Here's what I mean: Instead of longtermism’s emphasis that future generations’ well-being should be a key priority, mixed-termism would prioritise interventions that promote both the interests of individuals here and now, and in the far future.
In practice, mixed-termism overlaps with the sorts of domains MacAskill emphasises in his book and FTX Future Fund focused on prior to its collapse: Climate change, pandemic preparedness, even AI safety.
But it pre-empts concerns that this is all a Trojan Horse to start redirecting substantial funds to out-of-this-world ideas like space colonisation once enough people are converted to longtermism. Because space colonisation exclusively benefits far-future generations, it would not be a candidate for funding under mixed-termism.
Mixed-termism sidesteps several other flaws with longtermism too, such as the uncertainty problem: To the extent that existing (or near-future) individuals must benefit from mixed-term interventions, we can directly measure output and impact on the near-term and ground resource allocation accordingly. And it doesn’t let billionaires off the hook from helping people in need today.

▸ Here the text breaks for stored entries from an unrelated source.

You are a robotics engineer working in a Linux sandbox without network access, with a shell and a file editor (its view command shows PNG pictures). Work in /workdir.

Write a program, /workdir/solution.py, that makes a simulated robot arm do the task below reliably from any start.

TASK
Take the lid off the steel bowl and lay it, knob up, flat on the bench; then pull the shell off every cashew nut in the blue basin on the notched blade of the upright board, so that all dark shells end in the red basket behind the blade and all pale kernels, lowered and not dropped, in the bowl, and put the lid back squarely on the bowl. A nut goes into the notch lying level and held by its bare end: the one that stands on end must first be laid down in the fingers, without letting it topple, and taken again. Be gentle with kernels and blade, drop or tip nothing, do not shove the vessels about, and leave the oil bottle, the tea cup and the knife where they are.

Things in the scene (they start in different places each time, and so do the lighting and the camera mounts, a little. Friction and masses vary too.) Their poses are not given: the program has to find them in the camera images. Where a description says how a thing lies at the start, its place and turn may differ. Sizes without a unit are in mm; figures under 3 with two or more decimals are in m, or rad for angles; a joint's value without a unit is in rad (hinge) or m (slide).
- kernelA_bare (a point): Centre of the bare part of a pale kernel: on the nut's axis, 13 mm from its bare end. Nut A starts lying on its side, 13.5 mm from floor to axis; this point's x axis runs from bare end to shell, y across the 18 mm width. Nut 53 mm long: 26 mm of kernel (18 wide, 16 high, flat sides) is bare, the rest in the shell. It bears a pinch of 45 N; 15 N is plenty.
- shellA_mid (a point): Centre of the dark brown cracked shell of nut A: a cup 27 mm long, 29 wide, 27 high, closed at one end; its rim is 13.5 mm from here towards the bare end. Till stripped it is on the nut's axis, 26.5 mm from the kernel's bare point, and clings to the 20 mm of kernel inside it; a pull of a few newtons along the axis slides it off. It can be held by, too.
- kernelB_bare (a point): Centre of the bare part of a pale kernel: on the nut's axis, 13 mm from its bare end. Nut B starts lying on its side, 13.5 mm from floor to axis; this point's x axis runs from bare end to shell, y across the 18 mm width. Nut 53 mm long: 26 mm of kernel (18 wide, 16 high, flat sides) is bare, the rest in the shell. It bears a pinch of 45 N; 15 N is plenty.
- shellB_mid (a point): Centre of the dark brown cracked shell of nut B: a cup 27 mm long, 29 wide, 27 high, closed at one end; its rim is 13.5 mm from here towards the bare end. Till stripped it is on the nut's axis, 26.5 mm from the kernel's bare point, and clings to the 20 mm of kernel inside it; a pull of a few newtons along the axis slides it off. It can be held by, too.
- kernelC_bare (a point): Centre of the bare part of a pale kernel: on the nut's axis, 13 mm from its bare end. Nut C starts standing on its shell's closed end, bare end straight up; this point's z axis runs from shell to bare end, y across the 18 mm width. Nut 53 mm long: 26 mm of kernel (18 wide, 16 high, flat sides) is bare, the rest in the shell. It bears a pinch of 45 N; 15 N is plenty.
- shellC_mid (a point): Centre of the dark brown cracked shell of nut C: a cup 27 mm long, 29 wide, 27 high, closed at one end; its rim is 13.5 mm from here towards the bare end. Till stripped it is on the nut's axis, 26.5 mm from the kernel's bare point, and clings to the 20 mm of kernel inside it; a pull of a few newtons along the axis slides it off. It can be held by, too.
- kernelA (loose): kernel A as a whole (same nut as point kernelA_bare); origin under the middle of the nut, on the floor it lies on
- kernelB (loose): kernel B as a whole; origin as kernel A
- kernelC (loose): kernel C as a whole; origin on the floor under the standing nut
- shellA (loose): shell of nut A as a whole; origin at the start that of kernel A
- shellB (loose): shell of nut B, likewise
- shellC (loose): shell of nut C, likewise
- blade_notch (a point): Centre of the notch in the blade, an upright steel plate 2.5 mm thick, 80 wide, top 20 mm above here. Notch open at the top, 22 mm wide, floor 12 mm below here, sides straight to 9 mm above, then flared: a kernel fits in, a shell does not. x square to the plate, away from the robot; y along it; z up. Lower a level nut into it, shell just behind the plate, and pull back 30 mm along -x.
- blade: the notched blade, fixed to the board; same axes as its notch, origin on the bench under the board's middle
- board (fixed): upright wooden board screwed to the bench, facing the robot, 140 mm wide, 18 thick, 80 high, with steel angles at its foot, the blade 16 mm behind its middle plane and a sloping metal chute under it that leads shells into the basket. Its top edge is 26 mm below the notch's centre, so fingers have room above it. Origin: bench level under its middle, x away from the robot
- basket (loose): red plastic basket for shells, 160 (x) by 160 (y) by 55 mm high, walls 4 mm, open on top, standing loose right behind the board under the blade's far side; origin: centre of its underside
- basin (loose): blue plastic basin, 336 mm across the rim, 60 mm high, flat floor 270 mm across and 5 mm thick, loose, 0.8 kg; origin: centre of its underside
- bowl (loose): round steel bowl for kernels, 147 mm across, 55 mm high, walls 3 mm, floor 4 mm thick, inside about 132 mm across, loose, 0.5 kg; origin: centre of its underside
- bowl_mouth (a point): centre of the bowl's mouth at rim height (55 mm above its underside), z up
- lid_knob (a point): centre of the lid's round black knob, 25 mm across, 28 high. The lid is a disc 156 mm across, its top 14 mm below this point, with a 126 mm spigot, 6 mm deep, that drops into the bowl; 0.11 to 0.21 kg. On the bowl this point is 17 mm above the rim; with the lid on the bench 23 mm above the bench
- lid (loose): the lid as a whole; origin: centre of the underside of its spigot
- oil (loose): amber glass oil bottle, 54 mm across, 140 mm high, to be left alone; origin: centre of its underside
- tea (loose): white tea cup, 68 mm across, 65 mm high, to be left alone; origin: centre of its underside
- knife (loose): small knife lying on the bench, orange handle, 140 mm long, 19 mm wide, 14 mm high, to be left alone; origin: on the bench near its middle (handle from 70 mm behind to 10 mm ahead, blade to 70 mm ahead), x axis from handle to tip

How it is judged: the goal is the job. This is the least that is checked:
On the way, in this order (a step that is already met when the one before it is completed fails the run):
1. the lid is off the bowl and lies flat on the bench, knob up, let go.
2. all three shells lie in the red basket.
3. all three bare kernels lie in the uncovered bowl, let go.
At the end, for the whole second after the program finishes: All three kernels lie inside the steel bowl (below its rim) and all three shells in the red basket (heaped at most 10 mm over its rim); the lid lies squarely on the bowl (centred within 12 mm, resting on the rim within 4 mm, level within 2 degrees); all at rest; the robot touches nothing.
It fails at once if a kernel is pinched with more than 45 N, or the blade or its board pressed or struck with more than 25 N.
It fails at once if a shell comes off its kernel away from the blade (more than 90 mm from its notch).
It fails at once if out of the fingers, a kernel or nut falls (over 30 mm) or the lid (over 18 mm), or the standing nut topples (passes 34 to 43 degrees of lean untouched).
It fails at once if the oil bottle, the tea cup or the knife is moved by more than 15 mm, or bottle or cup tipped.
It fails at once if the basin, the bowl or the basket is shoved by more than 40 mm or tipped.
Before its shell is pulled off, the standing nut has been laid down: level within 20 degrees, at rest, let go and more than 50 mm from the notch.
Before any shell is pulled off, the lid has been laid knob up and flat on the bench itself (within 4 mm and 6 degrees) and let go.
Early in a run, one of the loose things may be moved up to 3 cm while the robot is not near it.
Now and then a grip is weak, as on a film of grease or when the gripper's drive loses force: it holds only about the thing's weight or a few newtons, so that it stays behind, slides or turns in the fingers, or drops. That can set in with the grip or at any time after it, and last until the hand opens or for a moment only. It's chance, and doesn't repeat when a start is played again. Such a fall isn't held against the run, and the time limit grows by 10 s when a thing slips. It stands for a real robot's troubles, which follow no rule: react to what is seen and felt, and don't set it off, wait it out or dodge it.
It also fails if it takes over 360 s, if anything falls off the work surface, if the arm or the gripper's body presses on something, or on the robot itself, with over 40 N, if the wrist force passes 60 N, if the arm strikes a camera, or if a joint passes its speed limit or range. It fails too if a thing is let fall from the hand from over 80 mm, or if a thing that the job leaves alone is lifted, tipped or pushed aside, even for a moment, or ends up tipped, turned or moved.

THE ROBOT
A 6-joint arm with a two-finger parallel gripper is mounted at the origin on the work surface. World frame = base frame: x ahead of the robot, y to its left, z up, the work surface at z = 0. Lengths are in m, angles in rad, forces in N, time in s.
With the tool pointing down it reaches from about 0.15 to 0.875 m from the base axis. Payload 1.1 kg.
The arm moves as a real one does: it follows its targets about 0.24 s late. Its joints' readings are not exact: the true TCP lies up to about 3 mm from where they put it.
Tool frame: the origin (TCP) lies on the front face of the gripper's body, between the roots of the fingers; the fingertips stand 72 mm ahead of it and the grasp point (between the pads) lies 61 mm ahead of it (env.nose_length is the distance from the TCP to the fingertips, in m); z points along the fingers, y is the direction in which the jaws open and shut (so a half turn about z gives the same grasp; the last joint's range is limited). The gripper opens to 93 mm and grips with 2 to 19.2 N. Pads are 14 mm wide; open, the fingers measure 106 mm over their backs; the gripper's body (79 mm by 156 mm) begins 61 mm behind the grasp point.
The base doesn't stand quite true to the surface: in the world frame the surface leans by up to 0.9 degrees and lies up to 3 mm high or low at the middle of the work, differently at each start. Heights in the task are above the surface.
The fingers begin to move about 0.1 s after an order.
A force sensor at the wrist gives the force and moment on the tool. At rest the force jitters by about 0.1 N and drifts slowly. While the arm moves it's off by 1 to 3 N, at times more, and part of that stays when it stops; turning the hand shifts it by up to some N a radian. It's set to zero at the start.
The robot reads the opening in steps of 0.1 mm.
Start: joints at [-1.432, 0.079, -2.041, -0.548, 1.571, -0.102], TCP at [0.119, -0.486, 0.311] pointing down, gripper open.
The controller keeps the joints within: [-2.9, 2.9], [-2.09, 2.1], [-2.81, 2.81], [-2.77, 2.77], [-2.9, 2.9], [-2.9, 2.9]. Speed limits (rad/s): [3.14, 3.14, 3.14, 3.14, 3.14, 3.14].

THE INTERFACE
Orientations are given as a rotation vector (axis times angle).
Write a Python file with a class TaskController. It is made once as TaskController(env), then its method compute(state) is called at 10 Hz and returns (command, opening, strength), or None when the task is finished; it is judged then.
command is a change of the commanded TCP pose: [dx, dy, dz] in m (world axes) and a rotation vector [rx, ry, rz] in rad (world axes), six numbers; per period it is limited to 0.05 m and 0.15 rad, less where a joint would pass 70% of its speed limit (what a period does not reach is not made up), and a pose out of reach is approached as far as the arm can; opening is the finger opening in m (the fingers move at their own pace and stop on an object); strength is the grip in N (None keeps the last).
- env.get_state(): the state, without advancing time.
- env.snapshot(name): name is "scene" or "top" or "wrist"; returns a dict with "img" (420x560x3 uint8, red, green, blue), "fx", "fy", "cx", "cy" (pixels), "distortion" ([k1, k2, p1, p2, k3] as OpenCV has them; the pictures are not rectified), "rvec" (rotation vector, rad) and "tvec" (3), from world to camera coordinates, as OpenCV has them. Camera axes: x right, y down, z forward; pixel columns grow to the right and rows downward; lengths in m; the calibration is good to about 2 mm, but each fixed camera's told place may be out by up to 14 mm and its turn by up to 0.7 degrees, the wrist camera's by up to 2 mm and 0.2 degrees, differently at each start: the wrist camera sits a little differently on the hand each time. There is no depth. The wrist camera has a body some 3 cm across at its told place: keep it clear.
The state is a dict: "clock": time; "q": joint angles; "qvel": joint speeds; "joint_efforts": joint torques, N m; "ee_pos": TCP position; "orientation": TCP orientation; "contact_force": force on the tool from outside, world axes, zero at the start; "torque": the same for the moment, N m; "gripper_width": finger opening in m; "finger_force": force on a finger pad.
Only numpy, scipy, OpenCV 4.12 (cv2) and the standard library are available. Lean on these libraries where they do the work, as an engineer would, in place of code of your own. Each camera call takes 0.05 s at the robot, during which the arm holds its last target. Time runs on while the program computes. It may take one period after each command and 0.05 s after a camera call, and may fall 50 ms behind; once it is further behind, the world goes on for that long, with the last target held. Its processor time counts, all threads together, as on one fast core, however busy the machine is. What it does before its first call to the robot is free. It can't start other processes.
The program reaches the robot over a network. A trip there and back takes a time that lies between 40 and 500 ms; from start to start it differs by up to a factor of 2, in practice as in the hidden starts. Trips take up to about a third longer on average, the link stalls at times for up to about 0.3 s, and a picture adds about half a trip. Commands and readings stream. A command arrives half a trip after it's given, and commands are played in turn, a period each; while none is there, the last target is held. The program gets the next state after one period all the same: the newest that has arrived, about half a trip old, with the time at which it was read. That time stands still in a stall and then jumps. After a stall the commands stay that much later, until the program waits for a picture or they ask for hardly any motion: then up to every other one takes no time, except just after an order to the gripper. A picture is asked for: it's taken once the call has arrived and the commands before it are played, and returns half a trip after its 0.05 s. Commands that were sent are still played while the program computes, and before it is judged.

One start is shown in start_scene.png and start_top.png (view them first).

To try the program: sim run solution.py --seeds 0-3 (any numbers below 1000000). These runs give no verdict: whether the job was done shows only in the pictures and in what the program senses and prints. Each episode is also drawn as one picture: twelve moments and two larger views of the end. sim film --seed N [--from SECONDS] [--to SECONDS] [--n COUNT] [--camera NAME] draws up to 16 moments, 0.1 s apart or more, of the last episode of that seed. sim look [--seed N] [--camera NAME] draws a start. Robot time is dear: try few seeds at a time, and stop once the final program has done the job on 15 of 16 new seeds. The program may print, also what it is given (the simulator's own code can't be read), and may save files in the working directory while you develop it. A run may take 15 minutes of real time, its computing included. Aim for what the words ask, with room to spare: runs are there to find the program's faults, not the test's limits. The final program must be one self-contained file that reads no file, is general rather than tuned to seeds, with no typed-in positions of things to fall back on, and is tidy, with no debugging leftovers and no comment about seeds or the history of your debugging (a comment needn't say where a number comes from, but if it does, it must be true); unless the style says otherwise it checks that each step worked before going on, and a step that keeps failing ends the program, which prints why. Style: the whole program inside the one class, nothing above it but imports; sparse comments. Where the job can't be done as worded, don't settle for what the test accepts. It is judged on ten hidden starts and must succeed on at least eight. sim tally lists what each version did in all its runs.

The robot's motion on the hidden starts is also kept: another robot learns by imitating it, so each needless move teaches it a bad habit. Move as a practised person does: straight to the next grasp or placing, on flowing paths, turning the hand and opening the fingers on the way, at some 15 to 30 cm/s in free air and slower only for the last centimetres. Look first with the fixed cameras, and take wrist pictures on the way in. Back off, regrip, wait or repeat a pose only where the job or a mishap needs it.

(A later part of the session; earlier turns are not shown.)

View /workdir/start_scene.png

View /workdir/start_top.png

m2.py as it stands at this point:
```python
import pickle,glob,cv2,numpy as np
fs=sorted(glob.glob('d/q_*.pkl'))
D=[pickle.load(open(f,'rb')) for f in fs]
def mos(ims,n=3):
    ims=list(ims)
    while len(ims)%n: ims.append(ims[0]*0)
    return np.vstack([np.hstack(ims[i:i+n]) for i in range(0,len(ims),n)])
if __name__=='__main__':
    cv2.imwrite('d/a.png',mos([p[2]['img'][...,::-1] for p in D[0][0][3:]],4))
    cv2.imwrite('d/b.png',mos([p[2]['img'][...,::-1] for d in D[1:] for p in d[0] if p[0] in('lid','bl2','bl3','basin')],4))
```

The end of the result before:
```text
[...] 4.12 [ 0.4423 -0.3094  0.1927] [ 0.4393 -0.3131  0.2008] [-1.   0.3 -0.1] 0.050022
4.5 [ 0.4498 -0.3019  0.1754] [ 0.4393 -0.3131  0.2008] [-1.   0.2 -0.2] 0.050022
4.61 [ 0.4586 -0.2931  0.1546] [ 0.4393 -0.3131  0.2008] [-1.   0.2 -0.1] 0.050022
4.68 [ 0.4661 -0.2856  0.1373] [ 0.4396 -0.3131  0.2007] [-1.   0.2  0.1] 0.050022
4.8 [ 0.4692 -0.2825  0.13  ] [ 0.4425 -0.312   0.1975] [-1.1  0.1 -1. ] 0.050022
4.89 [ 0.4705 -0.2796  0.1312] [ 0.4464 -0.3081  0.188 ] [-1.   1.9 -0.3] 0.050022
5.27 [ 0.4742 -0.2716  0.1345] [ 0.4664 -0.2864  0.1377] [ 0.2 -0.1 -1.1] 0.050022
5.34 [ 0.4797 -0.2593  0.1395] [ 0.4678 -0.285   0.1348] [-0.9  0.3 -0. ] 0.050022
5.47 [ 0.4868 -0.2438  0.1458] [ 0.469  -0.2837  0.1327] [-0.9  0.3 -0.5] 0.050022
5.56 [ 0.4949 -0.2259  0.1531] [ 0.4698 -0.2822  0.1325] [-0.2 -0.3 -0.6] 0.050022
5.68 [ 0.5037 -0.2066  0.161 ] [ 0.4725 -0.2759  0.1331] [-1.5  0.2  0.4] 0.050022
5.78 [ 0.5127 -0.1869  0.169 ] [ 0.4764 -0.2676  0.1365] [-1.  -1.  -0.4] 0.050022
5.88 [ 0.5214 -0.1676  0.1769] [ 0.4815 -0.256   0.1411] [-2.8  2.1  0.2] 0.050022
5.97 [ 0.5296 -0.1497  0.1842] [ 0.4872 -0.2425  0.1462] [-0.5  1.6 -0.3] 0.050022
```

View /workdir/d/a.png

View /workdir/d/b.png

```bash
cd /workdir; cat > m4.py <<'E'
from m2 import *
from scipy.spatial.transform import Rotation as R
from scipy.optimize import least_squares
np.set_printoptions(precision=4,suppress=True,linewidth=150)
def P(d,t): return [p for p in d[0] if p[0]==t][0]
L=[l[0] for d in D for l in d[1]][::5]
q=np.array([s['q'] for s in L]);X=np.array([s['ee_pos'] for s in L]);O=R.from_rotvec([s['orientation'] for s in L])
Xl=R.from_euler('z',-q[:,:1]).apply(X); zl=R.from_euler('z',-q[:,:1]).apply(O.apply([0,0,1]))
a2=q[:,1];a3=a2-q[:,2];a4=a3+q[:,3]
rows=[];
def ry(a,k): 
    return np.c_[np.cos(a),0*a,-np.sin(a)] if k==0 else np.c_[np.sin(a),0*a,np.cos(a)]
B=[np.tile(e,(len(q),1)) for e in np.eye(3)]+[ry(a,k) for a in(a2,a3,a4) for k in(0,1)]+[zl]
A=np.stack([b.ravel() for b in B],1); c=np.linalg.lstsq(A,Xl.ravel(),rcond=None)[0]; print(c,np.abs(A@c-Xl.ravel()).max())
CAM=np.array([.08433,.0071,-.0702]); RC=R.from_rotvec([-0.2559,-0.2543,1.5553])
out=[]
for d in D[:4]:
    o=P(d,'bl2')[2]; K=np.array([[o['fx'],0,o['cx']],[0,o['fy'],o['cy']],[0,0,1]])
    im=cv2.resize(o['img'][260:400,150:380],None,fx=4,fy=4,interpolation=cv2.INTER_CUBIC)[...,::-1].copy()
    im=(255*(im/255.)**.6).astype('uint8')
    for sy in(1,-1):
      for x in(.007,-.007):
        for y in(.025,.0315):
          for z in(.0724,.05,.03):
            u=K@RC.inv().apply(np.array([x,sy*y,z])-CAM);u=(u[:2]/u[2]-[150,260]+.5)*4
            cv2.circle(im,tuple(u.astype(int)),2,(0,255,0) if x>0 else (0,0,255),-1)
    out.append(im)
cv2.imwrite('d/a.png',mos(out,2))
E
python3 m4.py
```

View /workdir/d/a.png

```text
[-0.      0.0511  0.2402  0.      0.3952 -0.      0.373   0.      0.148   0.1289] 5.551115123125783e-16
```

To be sure, mixed-termism would suggest non-trivial changes to current funding priorities. If climate change and pandemic preparedness are to get more attention, by definition other problems that do not have substantial long-term ramifications would get less.
This might mean redirection of funding from, say, poverty reduction, pensions, or chronic disease research - or, perhaps more palatably, things like military spending.
Still, tough trade-offs are inevitable in policymaking. Singapore’s Green Plan similarly requires funding that could be spent on other, also worthy causes. Sensible policy-making means balancing competing interests and making determinations of which projects require more resources than others.
A mixed-term approach aims to strike the right such balance, by taking seriously our obligations to future generations, while ensuring we do not at the same time forget the interests of the present ones.
G Owen Schaefer is Assistant Professor at the Centre for Biomedical Ethics at the Yong Loo Lin School of Medicine, National University of Singapore.